Durch die Corona-Krise und die damit einhergehenden Schließungen vieler Geschäfte erlebte der Internethandel einen erneuten Boom. Immer wieder kommt in diesem Zusammenhang das Thema Nachhaltigkeit auf. Ist der stationäre Handel wirklich so viel umweltfreundlicher als der Onlinehandel? Glaubt man der kürzlich veröffentlichten Studie von Oliver Wyman und der Logistics Advisory Experts GmbH, ist die Klimabilanz des Onlinehandels tatsächlich besser als die des Offline-Handels. Das liegt vor allem am Energieverbrauch der Gebäude und am Anfahrtsweg der Kunden zum Geschäft. Können Verbraucherinnen und Verbraucher also ohne schlechtes Gewissen weiterhin online einkaufen?

Box Inc führte zusammen mit YouGov im April 2021 eine deutschlandweite Befragung* durch und fand heraus, dass die Befragten genau das Gegenteil der Studie von Oliver Wyman glauben: Sie halten den stationären Handel für wesentlich nachhaltiger. Diese Diskrepanz zeigt, dass der Onlinehandel eine klare Aufgabe hat und zwar Verbraucherinnen und Verbraucher über Nachhaltigkeit aufzuklären und zu zeigen, wie nachhaltig der Onlinehandel in Wirklichkeit ist. Gleichzeitig gilt es aber auch zu verstehen, welche Kriterien noch optimiert werden müssen.

Im Zuge der Studie wollte Box Inc vor allem die Meinung der Verbraucherinnen und Verbraucher zum Thema Nachhaltigkeit im Onlinehandel eruieren: Was bedeutet Nachhaltigkeit für einzelne Personen? Wie kann ihrer Meinung nach Onlinehandel nachhaltiger werden? Um die Komplexität des Nachhaltigkeits-Aspekts im Onlinehandel möglichst umfassend abzubilden, hat Box Inc das Thema von verschiedenen Blickwinkeln aus betrachtet und Faktoren wie Transport, Retouren, Verpackung und Emissionsausgleich einbezogen.

Onlinehandel im Alltag

Die Ergebnisse der Studie zeigen, wie verankert Onlinehandel im alltäglichen Leben ist und welche Vielfalt an Produkten online gekauft wird: Eine Mehrheit der Verbraucherinnen und Verbraucher kauft jährlich Elektronik. Bei Kleidung oder Beautyprodukten ist die Kaufhäufigkeit höher, aber nur wenige geben an, diese wöchentlich zu kaufen, was beim Online-Kauf von Lebensmitteln die höchste Kauffrequenz darstellt.

Online vs. Offline

Rund die Hälfte der Befragten glaubt, dass es nachhaltiger ist, im Ladengeschäft einzukaufen – nur ungefähr jede zehnte Person denkt, dass es nachhaltiger ist, online statt im Geschäft zu kaufen. Hier zeigt sich eine klare Diskrepanz zwischen der faktischen Realität und der Verbrauchermeinung, da die oben genannte Studie von Oliver Wyman genau das Gegenteil beweist.

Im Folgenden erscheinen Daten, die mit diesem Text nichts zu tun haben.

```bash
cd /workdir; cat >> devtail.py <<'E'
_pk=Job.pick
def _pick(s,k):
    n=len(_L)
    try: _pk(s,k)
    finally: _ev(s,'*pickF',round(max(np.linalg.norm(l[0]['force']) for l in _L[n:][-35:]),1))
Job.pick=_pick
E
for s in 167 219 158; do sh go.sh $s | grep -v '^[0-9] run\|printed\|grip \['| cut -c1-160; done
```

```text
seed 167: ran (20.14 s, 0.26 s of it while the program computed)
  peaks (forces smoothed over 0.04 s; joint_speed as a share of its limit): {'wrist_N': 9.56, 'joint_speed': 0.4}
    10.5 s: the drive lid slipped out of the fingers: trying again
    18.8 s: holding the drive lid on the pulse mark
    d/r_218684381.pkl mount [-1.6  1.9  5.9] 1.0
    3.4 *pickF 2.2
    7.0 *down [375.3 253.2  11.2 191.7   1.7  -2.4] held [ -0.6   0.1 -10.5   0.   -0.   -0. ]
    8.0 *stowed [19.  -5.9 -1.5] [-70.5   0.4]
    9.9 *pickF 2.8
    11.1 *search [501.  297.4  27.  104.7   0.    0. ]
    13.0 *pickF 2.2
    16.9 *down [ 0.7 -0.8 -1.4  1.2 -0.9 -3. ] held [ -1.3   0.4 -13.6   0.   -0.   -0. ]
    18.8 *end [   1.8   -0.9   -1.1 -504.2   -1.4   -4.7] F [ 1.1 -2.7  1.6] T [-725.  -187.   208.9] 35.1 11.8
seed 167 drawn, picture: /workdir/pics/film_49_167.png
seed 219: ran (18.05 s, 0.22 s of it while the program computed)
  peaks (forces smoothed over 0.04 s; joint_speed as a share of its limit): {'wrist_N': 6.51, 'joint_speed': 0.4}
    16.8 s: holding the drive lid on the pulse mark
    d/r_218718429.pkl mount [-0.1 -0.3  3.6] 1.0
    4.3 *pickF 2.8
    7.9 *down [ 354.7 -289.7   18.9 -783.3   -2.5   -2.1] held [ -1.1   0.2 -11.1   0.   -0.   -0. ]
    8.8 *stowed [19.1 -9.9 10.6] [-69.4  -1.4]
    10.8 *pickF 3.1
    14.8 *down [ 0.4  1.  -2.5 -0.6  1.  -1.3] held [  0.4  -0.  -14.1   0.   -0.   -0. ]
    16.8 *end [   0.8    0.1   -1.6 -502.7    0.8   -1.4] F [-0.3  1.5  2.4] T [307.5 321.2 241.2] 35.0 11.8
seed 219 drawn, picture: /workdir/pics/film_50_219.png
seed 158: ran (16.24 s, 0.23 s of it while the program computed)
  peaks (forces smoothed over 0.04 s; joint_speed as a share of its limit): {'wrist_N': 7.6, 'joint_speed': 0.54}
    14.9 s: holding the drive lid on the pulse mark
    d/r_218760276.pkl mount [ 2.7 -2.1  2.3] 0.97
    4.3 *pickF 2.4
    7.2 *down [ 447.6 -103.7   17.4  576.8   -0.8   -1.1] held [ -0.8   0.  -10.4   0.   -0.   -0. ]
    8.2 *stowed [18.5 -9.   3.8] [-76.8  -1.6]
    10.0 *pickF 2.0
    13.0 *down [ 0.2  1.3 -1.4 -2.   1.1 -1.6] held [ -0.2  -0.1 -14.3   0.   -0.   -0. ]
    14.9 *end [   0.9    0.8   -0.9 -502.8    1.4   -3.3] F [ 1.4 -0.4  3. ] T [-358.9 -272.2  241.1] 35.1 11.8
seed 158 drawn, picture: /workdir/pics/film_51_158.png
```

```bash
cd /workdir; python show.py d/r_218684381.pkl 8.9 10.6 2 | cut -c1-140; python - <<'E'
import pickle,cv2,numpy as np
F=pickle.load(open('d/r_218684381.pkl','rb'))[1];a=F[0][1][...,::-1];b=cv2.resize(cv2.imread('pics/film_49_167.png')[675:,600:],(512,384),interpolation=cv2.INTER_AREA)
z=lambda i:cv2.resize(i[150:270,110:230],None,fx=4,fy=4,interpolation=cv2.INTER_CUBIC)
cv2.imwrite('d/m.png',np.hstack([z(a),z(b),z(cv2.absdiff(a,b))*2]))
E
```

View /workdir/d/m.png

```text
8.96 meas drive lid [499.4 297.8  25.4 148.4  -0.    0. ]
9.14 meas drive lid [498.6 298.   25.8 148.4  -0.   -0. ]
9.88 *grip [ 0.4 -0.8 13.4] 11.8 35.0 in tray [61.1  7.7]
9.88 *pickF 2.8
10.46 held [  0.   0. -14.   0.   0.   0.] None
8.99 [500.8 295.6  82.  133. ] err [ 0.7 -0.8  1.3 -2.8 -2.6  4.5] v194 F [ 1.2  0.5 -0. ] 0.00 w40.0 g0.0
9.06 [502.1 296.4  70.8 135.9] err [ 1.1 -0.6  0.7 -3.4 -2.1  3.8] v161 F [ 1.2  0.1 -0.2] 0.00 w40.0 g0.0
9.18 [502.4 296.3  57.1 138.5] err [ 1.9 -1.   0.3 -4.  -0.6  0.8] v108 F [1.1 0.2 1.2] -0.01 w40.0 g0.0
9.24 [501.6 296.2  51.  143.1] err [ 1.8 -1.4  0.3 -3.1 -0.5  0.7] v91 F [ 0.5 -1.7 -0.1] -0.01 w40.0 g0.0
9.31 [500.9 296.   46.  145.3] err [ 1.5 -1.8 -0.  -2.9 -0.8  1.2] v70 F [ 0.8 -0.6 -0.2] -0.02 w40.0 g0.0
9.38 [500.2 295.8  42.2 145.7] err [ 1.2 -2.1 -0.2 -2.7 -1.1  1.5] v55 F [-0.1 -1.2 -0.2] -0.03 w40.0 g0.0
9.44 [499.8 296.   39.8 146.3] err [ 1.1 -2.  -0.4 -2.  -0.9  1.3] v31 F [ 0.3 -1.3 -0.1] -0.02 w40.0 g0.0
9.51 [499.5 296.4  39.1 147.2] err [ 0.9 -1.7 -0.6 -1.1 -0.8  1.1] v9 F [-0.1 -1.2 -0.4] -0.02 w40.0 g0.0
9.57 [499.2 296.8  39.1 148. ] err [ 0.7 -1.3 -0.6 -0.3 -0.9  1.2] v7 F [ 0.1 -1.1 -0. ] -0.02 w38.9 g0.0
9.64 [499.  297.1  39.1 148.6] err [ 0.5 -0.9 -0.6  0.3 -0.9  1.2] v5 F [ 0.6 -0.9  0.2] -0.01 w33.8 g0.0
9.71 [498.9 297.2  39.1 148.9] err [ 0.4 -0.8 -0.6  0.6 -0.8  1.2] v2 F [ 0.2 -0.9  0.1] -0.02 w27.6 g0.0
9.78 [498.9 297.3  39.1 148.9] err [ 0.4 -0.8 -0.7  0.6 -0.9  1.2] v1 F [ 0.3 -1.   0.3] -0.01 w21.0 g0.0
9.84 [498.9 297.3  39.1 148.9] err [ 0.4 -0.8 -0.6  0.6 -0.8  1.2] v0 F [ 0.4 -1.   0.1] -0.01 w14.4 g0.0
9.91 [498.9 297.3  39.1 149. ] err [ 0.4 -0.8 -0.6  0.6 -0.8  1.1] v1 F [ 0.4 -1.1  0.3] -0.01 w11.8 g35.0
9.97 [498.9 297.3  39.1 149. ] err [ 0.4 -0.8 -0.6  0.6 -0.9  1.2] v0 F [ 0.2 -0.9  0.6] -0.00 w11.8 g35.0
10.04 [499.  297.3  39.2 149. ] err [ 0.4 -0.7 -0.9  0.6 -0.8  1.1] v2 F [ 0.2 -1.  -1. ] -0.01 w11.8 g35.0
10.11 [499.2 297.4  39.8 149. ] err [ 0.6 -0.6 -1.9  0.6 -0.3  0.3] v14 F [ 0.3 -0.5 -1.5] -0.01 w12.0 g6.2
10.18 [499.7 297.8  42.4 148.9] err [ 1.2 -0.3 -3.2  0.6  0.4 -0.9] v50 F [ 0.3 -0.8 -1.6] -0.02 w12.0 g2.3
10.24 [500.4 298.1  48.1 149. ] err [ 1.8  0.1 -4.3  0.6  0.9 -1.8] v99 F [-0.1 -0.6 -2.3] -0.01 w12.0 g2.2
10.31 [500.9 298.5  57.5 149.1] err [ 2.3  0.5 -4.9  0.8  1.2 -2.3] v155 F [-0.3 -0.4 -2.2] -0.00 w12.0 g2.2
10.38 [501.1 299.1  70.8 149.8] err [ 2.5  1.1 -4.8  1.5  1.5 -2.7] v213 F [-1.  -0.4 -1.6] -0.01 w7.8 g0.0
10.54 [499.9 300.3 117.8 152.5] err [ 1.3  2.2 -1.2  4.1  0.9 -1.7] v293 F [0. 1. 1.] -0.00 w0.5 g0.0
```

Ist es nachhaltiger, online oder im Ladengeschäft einzukaufen? 44% sagen im Ladengeschäft. 32% sagen, es sei beides gleich nachhaltig.

Ist der Online-Einkauf eine nachhaltige Art des Einkaufens?

Fast die Hälfte der Verbraucherinnen und Verbraucher glaubt nicht, dass Online-Shopping nachhaltig ist. Auffallend ist, dass fast ein Drittel der Befragten unsicher ist, ob es sich um eine nachhaltige Art des Einkaufens handelt oder nicht. Um herauszufinden, was dazu führt, dass die Befragten denken, es handele sich nicht um nachhaltiges Einkaufen, haben wir genauer hingeschaut.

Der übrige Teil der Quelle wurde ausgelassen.